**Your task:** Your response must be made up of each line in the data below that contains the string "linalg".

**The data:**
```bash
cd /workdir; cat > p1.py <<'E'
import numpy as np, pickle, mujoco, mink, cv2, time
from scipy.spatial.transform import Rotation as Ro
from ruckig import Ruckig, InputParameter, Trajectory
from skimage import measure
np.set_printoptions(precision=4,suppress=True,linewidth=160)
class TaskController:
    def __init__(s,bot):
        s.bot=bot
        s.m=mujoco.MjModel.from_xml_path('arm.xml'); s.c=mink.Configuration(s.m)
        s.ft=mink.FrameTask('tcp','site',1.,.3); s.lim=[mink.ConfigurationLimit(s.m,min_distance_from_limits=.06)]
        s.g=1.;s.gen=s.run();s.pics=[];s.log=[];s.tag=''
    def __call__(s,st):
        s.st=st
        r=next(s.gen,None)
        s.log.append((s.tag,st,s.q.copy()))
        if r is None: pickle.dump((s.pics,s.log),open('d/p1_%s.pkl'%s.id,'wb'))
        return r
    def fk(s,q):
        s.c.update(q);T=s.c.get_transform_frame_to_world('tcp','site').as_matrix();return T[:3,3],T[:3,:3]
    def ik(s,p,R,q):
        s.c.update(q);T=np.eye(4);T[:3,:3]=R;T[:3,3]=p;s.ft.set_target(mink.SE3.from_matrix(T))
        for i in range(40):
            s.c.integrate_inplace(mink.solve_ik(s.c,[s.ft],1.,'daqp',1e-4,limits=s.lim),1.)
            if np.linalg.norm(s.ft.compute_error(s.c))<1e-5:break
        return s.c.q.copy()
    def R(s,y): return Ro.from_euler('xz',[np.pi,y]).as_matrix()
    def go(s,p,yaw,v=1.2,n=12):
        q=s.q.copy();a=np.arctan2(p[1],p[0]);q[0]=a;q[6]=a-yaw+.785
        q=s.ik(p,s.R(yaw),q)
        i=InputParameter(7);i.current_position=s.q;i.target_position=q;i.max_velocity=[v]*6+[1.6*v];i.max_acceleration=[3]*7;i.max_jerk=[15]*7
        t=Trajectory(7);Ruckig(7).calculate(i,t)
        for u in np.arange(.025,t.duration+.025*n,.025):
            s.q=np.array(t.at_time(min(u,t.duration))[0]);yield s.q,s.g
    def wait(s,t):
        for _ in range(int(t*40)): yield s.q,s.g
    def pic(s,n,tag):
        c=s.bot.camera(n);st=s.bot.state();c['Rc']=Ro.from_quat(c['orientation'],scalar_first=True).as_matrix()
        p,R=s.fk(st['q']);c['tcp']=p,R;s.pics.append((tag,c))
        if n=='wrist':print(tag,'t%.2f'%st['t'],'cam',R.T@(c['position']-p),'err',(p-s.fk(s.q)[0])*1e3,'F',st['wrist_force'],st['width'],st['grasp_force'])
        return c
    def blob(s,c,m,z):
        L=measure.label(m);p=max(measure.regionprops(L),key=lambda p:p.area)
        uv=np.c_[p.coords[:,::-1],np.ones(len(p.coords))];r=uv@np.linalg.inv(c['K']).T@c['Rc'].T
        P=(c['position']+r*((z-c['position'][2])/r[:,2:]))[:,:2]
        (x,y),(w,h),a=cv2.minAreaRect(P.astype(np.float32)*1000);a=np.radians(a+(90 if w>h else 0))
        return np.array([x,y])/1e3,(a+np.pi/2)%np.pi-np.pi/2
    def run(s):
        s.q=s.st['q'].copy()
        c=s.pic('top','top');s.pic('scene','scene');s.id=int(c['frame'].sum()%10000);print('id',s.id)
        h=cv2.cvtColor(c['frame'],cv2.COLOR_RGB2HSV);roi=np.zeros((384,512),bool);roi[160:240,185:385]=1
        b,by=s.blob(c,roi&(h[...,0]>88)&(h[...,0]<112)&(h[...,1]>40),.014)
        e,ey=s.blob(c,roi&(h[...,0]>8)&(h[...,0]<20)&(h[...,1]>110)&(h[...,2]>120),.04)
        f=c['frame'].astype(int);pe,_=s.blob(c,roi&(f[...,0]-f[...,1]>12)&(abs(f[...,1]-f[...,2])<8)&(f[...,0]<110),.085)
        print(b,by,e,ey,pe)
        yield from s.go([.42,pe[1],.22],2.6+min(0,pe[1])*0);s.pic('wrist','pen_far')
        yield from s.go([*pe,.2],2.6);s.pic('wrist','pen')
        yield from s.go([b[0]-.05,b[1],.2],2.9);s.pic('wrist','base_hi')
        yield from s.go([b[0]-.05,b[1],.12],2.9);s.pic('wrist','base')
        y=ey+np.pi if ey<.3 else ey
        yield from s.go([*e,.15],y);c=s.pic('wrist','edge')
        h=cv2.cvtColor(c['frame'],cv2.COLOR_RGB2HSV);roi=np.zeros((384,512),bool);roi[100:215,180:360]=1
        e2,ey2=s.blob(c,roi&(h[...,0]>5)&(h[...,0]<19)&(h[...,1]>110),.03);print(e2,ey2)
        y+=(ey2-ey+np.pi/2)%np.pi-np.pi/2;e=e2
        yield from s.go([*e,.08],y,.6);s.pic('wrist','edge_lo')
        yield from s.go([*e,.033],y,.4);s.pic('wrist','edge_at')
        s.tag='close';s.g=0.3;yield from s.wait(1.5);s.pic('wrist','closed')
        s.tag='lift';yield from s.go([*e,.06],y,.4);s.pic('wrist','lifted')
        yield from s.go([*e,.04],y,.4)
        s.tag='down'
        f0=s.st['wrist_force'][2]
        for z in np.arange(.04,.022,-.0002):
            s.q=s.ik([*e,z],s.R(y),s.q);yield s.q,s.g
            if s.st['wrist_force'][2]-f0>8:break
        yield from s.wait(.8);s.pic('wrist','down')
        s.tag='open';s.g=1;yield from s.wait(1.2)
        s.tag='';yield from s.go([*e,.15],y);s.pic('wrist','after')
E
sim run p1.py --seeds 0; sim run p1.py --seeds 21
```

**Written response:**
            if np.linalg.norm(s.ft.compute_error(s.c))<1e-5:break
        uv=np.c_[p.coords[:,::-1],np.ones(len(p.coords))];r=uv@np.linalg.inv(c['K']).T@c['Rc'].T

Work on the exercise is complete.